In Spain, magicians such as Jandro, Luis Piedrahita, and Jorge Blass have presented his tricks on the radio, TED talks or on different TV shows such as El hormiguero. In 2010 he participated as a guest in the radio program "A Día de Hoy" on Punto Radio. From 2010 to 2012 he presented the section Hablemos de magia (Let's talk about Magic) on the radio program A vivir que son dos días in Cadena SER.

Aragón has written several books for magicians, including:

- A Book in English, a bestseller book of magic in the years 2011 and 2014. The book won the prize "Magic Academy Award" for the best book of magic (Tannen's, New York, 2012).
- Memorandum, where he described his own mnemonic stack, memorisation techniques as well as tricks and theory related to mnemonic card magic.

He has also advised other magicians such as David Blaine, the Portuguese Luis de Matos, the Argentinian Norberto Jansenson, and the Spanish Jorge Blass. All of them present or have presented some of Aragóns' materials in their shows.

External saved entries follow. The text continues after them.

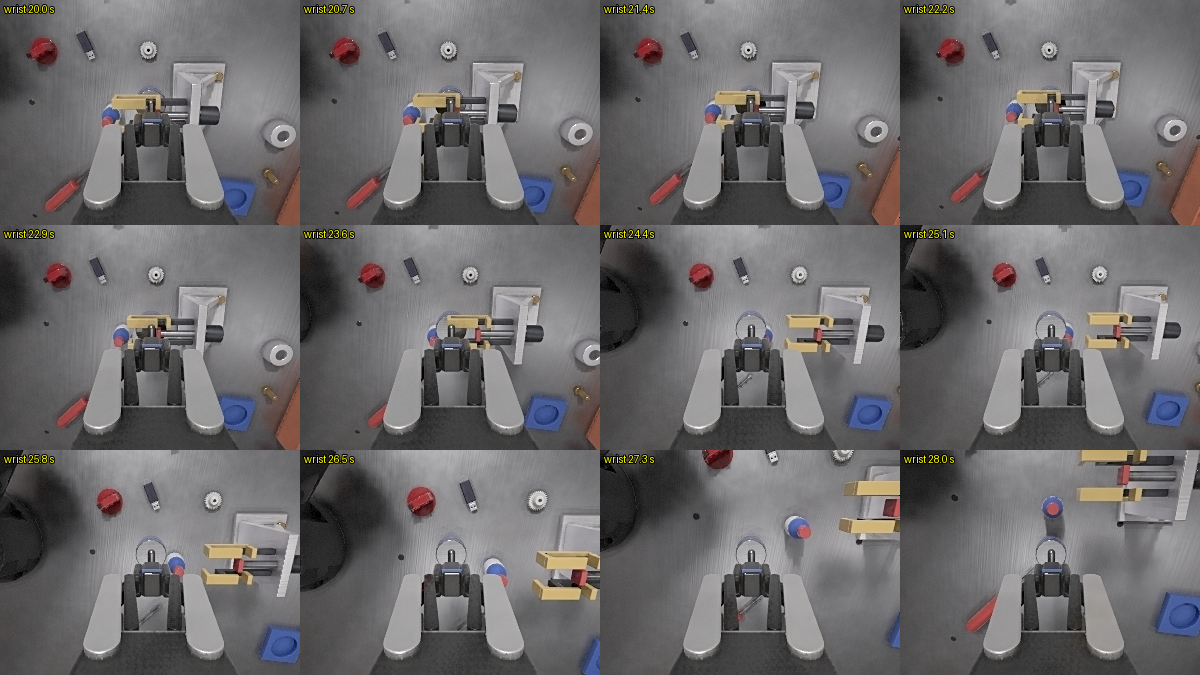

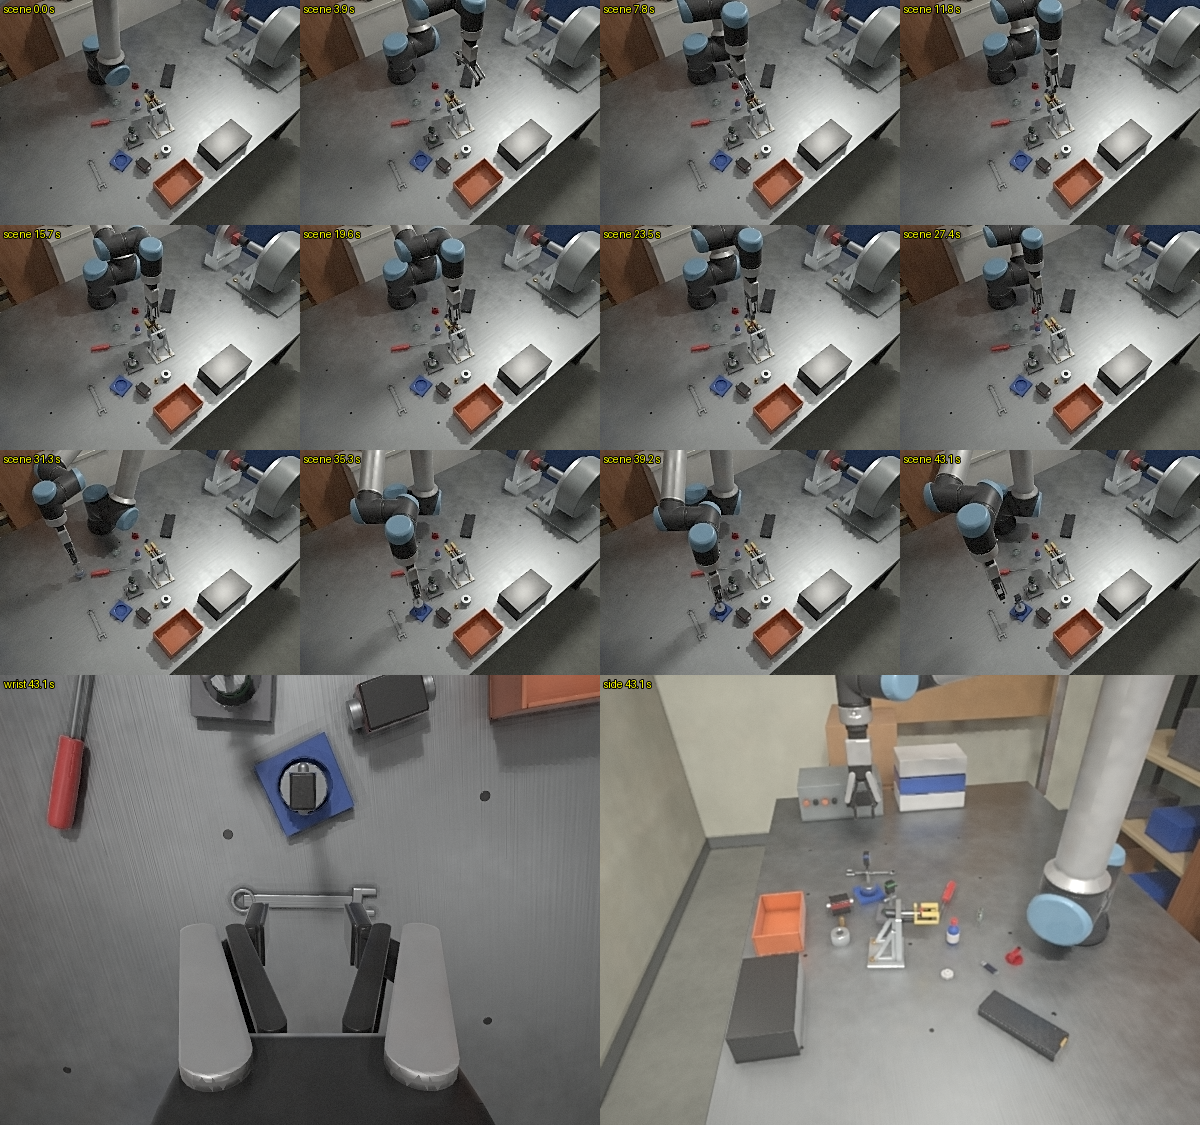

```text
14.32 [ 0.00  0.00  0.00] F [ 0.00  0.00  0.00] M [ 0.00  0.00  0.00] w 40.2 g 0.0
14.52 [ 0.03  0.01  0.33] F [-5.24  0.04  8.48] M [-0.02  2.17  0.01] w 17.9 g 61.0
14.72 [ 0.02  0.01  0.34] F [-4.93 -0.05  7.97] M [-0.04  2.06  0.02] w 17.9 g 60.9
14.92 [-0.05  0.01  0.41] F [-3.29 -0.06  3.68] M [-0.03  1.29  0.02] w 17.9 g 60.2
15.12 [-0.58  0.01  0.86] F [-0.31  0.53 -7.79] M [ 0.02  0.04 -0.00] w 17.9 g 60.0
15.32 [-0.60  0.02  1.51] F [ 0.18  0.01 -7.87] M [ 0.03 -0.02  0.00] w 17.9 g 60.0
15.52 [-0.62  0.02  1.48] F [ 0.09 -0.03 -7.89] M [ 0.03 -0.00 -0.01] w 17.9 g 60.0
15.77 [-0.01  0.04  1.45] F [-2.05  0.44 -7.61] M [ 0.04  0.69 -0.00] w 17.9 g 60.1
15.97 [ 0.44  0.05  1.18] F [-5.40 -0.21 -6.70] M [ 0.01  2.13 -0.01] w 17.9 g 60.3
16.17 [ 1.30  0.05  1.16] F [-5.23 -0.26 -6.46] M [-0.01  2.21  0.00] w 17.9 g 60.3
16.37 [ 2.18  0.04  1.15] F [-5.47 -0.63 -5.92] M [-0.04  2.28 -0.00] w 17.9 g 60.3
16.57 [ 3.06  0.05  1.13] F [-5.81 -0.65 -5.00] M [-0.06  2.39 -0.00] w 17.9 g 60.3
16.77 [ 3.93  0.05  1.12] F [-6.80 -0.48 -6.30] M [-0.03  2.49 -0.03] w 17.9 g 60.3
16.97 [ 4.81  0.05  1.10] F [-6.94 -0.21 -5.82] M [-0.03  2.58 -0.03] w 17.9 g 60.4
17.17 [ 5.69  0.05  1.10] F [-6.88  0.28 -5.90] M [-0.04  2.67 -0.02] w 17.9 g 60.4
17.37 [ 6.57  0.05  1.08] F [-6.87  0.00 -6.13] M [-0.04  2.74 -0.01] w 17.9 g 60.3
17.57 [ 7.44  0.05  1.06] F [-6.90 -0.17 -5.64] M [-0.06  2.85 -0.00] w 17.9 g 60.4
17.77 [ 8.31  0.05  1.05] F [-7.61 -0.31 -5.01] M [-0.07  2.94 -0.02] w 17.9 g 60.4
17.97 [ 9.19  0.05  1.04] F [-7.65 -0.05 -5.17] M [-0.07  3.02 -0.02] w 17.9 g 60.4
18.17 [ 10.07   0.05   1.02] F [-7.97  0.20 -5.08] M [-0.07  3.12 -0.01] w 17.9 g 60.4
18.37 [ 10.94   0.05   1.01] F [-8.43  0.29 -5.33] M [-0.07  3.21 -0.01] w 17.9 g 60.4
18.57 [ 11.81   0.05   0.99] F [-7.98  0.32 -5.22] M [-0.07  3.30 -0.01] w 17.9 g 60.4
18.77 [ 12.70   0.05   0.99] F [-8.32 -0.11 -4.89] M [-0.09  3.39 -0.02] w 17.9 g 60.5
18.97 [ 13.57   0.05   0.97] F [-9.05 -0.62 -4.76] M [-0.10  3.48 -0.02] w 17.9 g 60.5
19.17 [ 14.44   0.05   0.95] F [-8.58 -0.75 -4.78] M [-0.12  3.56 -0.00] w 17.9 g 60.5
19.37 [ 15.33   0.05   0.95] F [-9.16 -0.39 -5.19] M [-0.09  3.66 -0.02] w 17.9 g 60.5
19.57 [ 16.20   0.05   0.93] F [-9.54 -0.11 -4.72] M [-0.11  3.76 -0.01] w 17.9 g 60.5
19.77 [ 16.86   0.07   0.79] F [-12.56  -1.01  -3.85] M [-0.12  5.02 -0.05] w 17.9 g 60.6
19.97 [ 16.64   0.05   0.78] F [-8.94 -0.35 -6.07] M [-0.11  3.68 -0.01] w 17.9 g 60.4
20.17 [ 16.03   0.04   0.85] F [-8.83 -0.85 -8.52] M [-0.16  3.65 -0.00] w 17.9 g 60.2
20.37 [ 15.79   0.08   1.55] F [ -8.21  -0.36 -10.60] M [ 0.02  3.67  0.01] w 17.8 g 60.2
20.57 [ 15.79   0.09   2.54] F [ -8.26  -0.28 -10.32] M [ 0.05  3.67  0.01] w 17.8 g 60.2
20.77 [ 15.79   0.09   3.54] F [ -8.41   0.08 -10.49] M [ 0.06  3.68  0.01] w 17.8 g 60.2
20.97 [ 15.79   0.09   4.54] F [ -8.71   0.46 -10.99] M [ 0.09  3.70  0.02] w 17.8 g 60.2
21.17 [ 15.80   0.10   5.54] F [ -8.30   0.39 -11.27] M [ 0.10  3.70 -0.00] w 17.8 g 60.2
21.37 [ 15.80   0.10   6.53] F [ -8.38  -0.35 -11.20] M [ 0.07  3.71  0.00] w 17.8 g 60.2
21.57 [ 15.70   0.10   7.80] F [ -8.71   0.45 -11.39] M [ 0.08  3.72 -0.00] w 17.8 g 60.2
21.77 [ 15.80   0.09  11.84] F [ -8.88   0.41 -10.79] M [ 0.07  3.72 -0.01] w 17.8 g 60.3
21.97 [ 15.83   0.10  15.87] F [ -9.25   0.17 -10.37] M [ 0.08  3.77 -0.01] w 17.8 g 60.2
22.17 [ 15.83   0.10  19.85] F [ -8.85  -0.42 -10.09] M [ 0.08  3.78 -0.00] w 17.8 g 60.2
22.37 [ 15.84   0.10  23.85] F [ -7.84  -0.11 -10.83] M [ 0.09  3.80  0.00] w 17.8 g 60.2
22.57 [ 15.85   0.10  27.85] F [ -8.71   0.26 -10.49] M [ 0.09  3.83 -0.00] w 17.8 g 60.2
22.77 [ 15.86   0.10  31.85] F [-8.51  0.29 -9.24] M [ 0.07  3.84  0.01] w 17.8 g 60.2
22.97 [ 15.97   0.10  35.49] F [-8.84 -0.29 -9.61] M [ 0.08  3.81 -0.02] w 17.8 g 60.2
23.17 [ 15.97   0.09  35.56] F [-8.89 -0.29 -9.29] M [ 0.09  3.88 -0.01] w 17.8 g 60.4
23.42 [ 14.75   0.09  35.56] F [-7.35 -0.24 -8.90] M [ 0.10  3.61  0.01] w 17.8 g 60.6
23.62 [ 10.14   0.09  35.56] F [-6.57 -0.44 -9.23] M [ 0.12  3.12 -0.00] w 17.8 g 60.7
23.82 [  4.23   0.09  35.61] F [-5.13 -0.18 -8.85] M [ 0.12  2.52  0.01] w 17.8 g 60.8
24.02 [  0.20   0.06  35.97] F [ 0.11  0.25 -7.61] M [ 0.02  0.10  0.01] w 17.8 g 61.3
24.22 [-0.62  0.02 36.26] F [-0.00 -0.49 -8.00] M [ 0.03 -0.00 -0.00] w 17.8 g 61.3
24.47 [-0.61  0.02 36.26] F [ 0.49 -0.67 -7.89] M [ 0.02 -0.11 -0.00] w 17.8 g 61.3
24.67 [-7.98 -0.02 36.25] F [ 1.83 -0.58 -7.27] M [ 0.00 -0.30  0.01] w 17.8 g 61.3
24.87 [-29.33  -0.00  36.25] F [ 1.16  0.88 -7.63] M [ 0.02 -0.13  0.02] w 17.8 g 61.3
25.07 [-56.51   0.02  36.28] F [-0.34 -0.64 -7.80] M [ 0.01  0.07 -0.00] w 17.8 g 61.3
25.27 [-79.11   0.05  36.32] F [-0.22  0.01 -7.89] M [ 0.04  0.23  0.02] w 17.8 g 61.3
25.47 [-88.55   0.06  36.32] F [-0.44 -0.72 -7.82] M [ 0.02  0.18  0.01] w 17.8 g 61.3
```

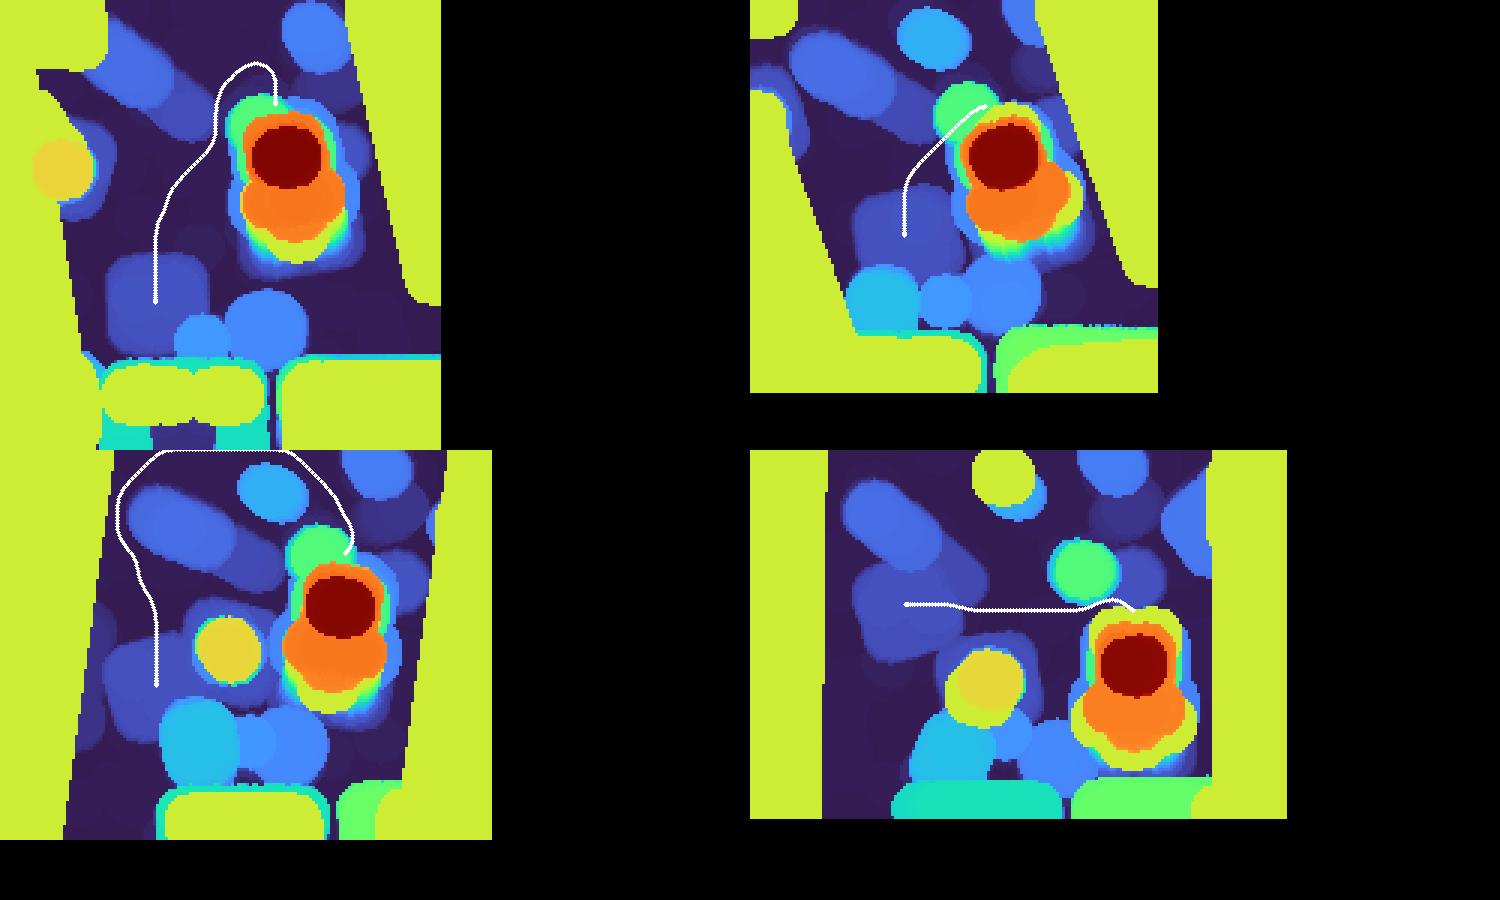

Aragón teaches magic classes at the magic school Gran Escuela de Magia "Ana Tamariz", where he explains both card magic and theory related to card tricks.

He directs and organises the annual international magic festival Toledo Ilusión, which takes place in his hometown, Toledo, Spain.

== Performer ==
Aragón is one of the magic stars in Hollywood's Magic Castle where he regularly performs, and was nominated in 2015 as "Close-up magician of the year".

He has performed in front of celebrities such as Steve Buscemi, Jorge García, and Conan O'Brien. He frequently attends and performs in magic conventions around the world such as: USA, Canada, Uruguay, Colombia, United Kingdom, France, Italy, Portugal, Hungary, Finland, Germany, Belgium, Japan and Taiwan.

In Spain, Aragón, together with two other Spanish magicians, Miguel Ángel Gea and Pepo Capel, founded the Enchanted Theater in Madrid. The Enchanted Theatre is a theatre specially created for close up magic shows. He regularly performs in this theatre.

== Prizes ==
Aragón was the International Federation of Magic Societies (FISM) (Fédération Internationale des Sociétés Magiques) champion in North America in 2011, followed by European FISM championship in 2014. He was disqualified in the World FISM championship in 2015 in Rimini, as he exceeded the allotted time by 6 seconds.

Aragón was card magic champion in Spain in 2005 and obtained the Ascanio Prize in 2006. He was the first Spanish magician to obtain the prestigious prize "Ron MacMillan" in London's International Magic Convention (2011), as well as one of the few Spanish magicians to be nominated as Magician of the year 2016 by Hollywood's Academy of Magical Arts.

- Spanish Card Magic Champion (2005)
- Ascanio Prize (2006)
- Ron McMillan (International Magic Convention, London) (2011)
- North America FISM (2011)
- Europe FISM (2014)
- Two times nominated as Magician of the year by the Academy of Magical Arts (2015 and 2017)

== Masters ==
Aragón met Juan Tamariz when he was 19 years old and started training with him. For many years they met weekly for dinner and shared magic in sessions that could last for over 12 hours.

Tamariz contributed the prologue to his A Book in English.

== Other ==
The GENII magazine, a magazine dedicated to magic, featured Aragón on the September 2012 issue's front page

Aragón is also mentioned in the 2012 novel Fooling Houdini, written by the NY Times writer Alex Stone. He designed an interactive card magic game.

He was a guest magician at the promotion of Nacho Vigalondo's movie Los Cronocrímenes.